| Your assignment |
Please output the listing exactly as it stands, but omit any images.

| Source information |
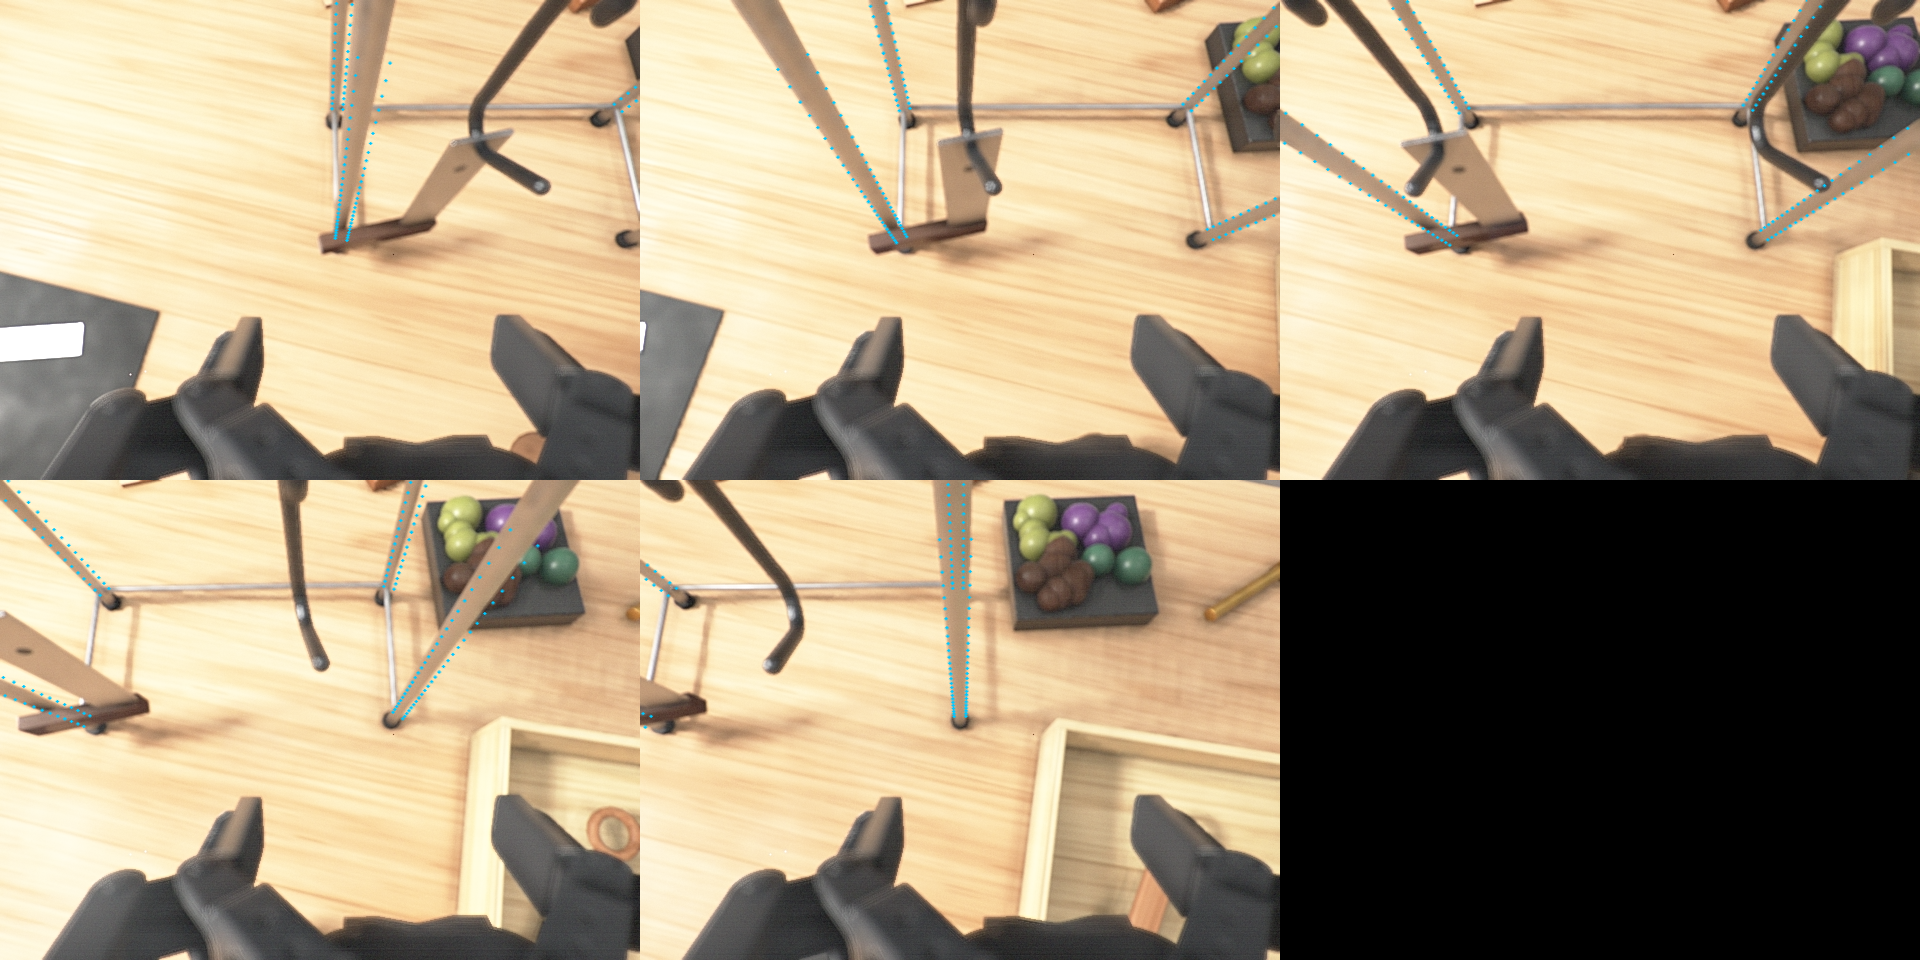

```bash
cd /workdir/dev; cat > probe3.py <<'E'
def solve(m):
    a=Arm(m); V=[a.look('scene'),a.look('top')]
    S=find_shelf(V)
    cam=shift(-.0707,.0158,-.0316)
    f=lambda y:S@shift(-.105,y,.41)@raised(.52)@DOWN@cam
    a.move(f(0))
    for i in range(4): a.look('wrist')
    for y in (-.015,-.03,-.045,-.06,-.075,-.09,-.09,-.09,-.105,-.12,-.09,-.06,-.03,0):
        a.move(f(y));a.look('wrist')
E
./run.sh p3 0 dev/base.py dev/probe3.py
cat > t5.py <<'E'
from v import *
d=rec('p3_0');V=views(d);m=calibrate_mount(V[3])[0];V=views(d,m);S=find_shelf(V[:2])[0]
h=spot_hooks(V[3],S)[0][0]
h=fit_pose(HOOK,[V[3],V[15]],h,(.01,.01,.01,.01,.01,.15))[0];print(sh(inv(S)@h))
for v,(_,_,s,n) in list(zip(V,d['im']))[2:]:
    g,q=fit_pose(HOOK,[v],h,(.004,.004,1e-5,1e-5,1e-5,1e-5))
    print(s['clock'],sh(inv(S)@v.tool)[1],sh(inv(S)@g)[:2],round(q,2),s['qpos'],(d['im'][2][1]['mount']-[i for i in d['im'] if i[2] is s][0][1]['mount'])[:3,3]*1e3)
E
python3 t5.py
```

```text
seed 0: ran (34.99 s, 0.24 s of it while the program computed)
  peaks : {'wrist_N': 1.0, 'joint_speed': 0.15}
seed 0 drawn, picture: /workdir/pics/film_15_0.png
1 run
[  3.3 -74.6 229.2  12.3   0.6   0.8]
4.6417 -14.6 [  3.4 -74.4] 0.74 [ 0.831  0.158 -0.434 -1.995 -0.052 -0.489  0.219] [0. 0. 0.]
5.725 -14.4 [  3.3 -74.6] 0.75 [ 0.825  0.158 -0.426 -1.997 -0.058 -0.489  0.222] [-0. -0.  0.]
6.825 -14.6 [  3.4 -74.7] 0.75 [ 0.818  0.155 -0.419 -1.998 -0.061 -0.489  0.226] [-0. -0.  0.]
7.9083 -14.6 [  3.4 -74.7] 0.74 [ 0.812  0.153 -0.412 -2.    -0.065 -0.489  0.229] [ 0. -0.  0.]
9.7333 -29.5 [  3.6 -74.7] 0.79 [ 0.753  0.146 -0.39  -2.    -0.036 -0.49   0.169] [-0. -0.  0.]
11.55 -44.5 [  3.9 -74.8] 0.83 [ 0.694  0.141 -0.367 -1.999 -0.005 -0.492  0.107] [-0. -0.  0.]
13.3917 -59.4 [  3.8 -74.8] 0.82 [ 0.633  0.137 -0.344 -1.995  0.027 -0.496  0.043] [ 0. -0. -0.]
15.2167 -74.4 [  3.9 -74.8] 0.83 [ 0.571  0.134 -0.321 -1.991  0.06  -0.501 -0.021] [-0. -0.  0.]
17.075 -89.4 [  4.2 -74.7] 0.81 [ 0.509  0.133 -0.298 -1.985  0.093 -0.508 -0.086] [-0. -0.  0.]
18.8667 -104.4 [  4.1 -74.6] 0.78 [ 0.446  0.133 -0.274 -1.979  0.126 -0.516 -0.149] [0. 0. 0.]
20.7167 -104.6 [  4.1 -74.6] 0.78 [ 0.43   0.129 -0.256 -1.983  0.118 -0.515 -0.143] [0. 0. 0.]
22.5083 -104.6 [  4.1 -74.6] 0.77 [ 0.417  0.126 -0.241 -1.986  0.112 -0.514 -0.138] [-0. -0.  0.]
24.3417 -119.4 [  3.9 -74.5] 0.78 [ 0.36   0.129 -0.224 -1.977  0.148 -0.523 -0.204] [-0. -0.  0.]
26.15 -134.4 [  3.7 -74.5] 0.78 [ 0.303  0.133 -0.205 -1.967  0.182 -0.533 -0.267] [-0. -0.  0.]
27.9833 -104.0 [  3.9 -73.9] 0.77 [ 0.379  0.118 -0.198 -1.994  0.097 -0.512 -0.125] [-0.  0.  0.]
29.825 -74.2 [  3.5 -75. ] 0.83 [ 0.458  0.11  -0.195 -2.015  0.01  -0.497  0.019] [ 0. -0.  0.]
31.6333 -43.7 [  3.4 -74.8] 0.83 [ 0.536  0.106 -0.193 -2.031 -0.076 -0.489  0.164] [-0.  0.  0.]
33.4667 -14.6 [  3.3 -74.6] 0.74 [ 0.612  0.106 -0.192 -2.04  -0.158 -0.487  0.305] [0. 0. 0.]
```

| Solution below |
```bash
cd /workdir/dev; cat > probe3.py <<'E'
def solve(m):
    a=Arm(m); V=[a.look('scene'),a.look('top')]
    S=find_shelf(V)
    cam=shift(-.0707,.0158,-.0316)
    f=lambda y:S@shift(-.105,y,.41)@raised(.52)@DOWN@cam
    a.move(f(0))
    for i in range(4): a.look('wrist')
    for y in (-.015,-.03,-.045,-.06,-.075,-.09,-.09,-.09,-.105,-.12,-.09,-.06,-.03,0):
        a.move(f(y));a.look('wrist')
E
./run.sh p3 0 dev/base.py dev/probe3.py
cat > t5.py <<'E'
from v import *
d=rec('p3_0');V=views(d);m=calibrate_mount(V[3])[0];V=views(d,m);S=find_shelf(V[:2])[0]
h=spot_hooks(V[3],S)[0][0]
h=fit_pose(HOOK,[V[3],V[15]],h,(.01,.01,.01,.01,.01,.15))[0];print(sh(inv(S)@h))
for v,(_,_,s,n) in list(zip(V,d['im']))[2:]:
    g,q=fit_pose(HOOK,[v],h,(.004,.004,1e-5,1e-5,1e-5,1e-5))
    print(s['clock'],sh(inv(S)@v.tool)[1],sh(inv(S)@g)[:2],round(q,2),s['qpos'],(d['im'][2][1]['mount']-[i for i in d['im'] if i[2] is s][0][1]['mount'])[:3,3]*1e3)
E
python3 t5.py
```

```text
seed 0: ran (34.99 s, 0.24 s of it while the program computed)
  peaks : {'wrist_N': 1.0, 'joint_speed': 0.15}
seed 0 drawn, picture: /workdir/pics/film_15_0.png
1 run
[  3.3 -74.6 229.2  12.3   0.6   0.8]
4.6417 -14.6 [  3.4 -74.4] 0.74 [ 0.831  0.158 -0.434 -1.995 -0.052 -0.489  0.219] [0. 0. 0.]
5.725 -14.4 [  3.3 -74.6] 0.75 [ 0.825  0.158 -0.426 -1.997 -0.058 -0.489  0.222] [-0. -0.  0.]
6.825 -14.6 [  3.4 -74.7] 0.75 [ 0.818  0.155 -0.419 -1.998 -0.061 -0.489  0.226] [-0. -0.  0.]
7.9083 -14.6 [  3.4 -74.7] 0.74 [ 0.812  0.153 -0.412 -2.    -0.065 -0.489  0.229] [ 0. -0.  0.]
9.7333 -29.5 [  3.6 -74.7] 0.79 [ 0.753  0.146 -0.39  -2.    -0.036 -0.49   0.169] [-0. -0.  0.]
11.55 -44.5 [  3.9 -74.8] 0.83 [ 0.694  0.141 -0.367 -1.999 -0.005 -0.492  0.107] [-0. -0.  0.]
13.3917 -59.4 [  3.8 -74.8] 0.82 [ 0.633  0.137 -0.344 -1.995  0.027 -0.496  0.043] [ 0. -0. -0.]
15.2167 -74.4 [  3.9 -74.8] 0.83 [ 0.571  0.134 -0.321 -1.991  0.06  -0.501 -0.021] [-0. -0.  0.]
17.075 -89.4 [  4.2 -74.7] 0.81 [ 0.509  0.133 -0.298 -1.985  0.093 -0.508 -0.086] [-0. -0.  0.]
18.8667 -104.4 [  4.1 -74.6] 0.78 [ 0.446  0.133 -0.274 -1.979  0.126 -0.516 -0.149] [0. 0. 0.]
20.7167 -104.6 [  4.1 -74.6] 0.78 [ 0.43   0.129 -0.256 -1.983  0.118 -0.515 -0.143] [0. 0. 0.]
22.5083 -104.6 [  4.1 -74.6] 0.77 [ 0.417  0.126 -0.241 -1.986  0.112 -0.514 -0.138] [-0. -0.  0.]
24.3417 -119.4 [  3.9 -74.5] 0.78 [ 0.36   0.129 -0.224 -1.977  0.148 -0.523 -0.204] [-0. -0.  0.]
26.15 -134.4 [  3.7 -74.5] 0.78 [ 0.303  0.133 -0.205 -1.967  0.182 -0.533 -0.267] [-0. -0.  0.]
27.9833 -104.0 [  3.9 -73.9] 0.77 [ 0.379  0.118 -0.198 -1.994  0.097 -0.512 -0.125] [-0.  0.  0.]
29.825 -74.2 [  3.5 -75. ] 0.83 [ 0.458  0.11  -0.195 -2.015  0.01  -0.497  0.019] [ 0. -0.  0.]
31.6333 -43.7 [  3.4 -74.8] 0.83 [ 0.536  0.106 -0.193 -2.031 -0.076 -0.489  0.164] [-0.  0.  0.]
33.4667 -14.6 [  3.3 -74.6] 0.74 [ 0.612  0.106 -0.192 -2.04  -0.158 -0.487  0.305] [0. 0. 0.]
```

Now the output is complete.